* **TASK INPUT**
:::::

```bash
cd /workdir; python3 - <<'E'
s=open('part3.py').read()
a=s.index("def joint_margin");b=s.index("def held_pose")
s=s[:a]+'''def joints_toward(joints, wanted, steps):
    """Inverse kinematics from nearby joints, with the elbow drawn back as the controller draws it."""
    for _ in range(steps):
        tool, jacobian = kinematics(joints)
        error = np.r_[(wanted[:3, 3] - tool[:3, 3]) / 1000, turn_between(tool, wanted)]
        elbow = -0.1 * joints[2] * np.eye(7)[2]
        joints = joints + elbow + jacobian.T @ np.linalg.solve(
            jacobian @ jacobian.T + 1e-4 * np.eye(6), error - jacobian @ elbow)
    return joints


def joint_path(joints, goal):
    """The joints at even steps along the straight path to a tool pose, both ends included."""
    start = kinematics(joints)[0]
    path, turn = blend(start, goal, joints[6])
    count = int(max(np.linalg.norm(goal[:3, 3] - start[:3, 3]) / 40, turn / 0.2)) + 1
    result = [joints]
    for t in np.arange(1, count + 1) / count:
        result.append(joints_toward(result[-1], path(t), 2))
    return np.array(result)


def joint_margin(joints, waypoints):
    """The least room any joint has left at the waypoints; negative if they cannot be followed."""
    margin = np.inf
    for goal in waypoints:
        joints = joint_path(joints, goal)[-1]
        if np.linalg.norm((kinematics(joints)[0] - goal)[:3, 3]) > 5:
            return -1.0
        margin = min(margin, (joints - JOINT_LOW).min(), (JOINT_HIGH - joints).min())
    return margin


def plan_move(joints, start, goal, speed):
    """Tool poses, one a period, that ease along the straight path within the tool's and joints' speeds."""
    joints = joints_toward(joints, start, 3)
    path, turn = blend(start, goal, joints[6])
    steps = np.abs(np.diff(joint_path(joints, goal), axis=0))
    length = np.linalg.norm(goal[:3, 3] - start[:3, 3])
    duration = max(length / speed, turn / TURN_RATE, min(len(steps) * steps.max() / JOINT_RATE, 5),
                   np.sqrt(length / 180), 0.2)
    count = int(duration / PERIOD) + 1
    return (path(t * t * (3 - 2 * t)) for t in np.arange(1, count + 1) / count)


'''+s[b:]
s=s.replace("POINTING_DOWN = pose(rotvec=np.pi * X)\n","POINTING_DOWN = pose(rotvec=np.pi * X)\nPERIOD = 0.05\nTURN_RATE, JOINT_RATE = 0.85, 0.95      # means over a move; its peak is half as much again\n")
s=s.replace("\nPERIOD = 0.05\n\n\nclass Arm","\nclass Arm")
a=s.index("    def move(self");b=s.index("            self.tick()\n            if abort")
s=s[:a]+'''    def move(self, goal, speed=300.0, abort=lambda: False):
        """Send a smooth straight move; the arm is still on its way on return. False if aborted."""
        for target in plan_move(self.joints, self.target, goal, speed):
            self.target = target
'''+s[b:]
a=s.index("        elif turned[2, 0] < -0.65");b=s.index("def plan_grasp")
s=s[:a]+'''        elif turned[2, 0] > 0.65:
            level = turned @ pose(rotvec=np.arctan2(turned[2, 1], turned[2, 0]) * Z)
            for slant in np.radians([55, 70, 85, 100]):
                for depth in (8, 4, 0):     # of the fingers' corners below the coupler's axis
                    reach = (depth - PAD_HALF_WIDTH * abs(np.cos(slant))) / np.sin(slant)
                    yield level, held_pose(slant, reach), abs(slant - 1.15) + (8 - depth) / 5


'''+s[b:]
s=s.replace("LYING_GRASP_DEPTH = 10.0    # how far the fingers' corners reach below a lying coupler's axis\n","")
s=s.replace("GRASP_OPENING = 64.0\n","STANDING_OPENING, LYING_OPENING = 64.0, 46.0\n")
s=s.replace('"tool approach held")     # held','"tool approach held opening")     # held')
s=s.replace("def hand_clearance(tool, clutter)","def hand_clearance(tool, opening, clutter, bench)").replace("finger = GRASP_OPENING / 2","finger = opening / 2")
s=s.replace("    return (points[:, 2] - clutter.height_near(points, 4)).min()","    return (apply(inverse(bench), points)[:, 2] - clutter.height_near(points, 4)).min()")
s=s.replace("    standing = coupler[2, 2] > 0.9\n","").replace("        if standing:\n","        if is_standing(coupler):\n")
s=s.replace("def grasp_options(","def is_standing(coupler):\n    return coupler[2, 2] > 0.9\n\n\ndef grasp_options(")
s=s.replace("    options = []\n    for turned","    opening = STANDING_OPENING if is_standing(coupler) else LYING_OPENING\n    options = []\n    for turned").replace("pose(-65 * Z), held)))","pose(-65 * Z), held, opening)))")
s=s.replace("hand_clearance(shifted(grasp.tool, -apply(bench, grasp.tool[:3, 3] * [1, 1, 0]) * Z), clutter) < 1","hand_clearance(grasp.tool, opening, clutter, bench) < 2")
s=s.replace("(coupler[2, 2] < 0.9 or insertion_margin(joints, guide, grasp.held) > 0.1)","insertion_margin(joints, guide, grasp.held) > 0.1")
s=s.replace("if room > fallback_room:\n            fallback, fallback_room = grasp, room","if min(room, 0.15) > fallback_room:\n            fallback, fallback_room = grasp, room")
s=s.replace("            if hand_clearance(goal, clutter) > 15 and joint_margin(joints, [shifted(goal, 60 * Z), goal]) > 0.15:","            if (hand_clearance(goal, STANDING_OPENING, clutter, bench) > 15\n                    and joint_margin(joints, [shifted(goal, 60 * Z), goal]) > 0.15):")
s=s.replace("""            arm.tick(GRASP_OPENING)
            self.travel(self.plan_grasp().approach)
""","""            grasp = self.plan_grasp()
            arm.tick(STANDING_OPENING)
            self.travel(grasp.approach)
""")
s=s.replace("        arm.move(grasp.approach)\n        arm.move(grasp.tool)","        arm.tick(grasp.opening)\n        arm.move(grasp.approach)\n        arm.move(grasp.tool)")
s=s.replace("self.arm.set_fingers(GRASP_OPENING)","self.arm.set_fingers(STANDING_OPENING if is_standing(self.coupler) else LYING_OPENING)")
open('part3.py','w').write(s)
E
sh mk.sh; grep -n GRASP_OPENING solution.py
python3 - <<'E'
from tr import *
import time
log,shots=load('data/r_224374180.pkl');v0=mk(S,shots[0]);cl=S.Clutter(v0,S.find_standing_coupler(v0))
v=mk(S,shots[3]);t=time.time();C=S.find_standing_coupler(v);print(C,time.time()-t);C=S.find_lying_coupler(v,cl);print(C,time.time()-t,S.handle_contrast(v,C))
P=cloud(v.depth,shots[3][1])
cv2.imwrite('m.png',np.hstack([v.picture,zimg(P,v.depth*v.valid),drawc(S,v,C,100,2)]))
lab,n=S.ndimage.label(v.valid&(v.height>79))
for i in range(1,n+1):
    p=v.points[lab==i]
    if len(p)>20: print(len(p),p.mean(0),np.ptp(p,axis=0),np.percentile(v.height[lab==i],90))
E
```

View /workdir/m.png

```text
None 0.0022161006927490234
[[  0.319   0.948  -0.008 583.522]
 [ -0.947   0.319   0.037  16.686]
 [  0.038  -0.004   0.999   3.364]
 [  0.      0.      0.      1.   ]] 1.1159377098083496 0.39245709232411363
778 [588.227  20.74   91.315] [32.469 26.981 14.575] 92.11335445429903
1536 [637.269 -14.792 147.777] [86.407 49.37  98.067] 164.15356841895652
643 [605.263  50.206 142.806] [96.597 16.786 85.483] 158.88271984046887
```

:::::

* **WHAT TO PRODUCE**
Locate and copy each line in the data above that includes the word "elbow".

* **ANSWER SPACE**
    """Inverse kinematics from nearby joints, with the elbow drawn back as the controller draws it."""
        elbow = -0.1 * joints[2] * np.eye(7)[2]
        joints = joints + elbow + jacobian.T @ np.linalg.solve(
            jacobian @ jacobian.T + 1e-4 * np.eye(6), error - jacobian @ elbow)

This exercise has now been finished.